O cérebro pode melhorar depois de um AVC? Entenda a neuroplasticidade e 3 passos importantes no pós-AVC

COMPARTILHE:

Depois de um AVC, quando acontecem sequelas, é muito comum pensar: E agora… será que eu vou melhorar?

A resposta varia de pessoa para pessoa. Mas existe uma informação importante: o cérebro tem uma capacidade de se adaptar e reaprender depois de um AVC. Isso se chama neuroplasticidade.

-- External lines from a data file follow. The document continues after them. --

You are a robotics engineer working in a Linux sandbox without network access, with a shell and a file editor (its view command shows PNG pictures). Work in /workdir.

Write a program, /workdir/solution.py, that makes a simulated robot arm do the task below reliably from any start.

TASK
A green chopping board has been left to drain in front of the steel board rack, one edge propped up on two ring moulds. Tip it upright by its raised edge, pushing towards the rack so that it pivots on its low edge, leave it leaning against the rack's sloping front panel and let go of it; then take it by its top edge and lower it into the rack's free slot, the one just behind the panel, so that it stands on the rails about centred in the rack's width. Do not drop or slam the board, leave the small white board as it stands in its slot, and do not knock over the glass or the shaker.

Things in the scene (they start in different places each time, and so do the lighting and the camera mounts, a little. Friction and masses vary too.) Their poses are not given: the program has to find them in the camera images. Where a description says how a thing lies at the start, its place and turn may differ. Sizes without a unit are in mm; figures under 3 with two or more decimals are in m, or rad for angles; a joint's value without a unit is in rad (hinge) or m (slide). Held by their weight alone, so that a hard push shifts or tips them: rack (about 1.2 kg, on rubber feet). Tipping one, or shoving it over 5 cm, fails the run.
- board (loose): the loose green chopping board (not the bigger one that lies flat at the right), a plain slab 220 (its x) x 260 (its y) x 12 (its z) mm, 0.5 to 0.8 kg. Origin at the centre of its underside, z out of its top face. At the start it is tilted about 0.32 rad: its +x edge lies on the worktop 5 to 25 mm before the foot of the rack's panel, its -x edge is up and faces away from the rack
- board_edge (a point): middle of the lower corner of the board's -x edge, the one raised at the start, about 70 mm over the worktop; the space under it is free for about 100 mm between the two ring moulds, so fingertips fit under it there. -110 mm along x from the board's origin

Isso não é “mágica” e não acontece da noite para o dia. Significa que, com tratamento, reabilitação e tempo, muitas pessoas conseguem recuperar habilidades e ter mais autonomia no dia a dia.

O que é neuroplasticidade?

Imagine que o cérebro é como uma rede de caminhos.

Quando acontece um AVC, alguns “caminhos” podem ficar prejudicados. Com o cuidado certo, o cérebro pode criar ou fortalecer outros caminhos para ajudar a fazer certas tarefas novamente.

Esses novos caminhos costumam ser construídos com:

  • fisioterapia (movimentos e força)
  • fonoaudiologia (fala, comunicação e deglutição, quando precisa)
  • terapia ocupacional (atividades do dia a dia: banho, vestir, comer, rotina)
  • e outros acompanhamentos, conforme cada caso

3 passos importantes para o pós-AVC

1. Começar a reabilitação o quanto antes, quando o médico liberar

Em geral, começar a reabilitação cedo pode ajudar, porque o corpo e o cérebro estão em fase de adaptação.

Mas atenção: isso não quer dizer que “se demorou, não adianta mais”. Muita gente também melhora com o tempo, o que muda é que cada pessoa tem seu ritmo, e o acompanhamento faz diferença.

2. Treinar com orientação

Na reabilitação, é normal repetir exercícios e tarefas. Isso acontece porque o cérebro aprende com prática.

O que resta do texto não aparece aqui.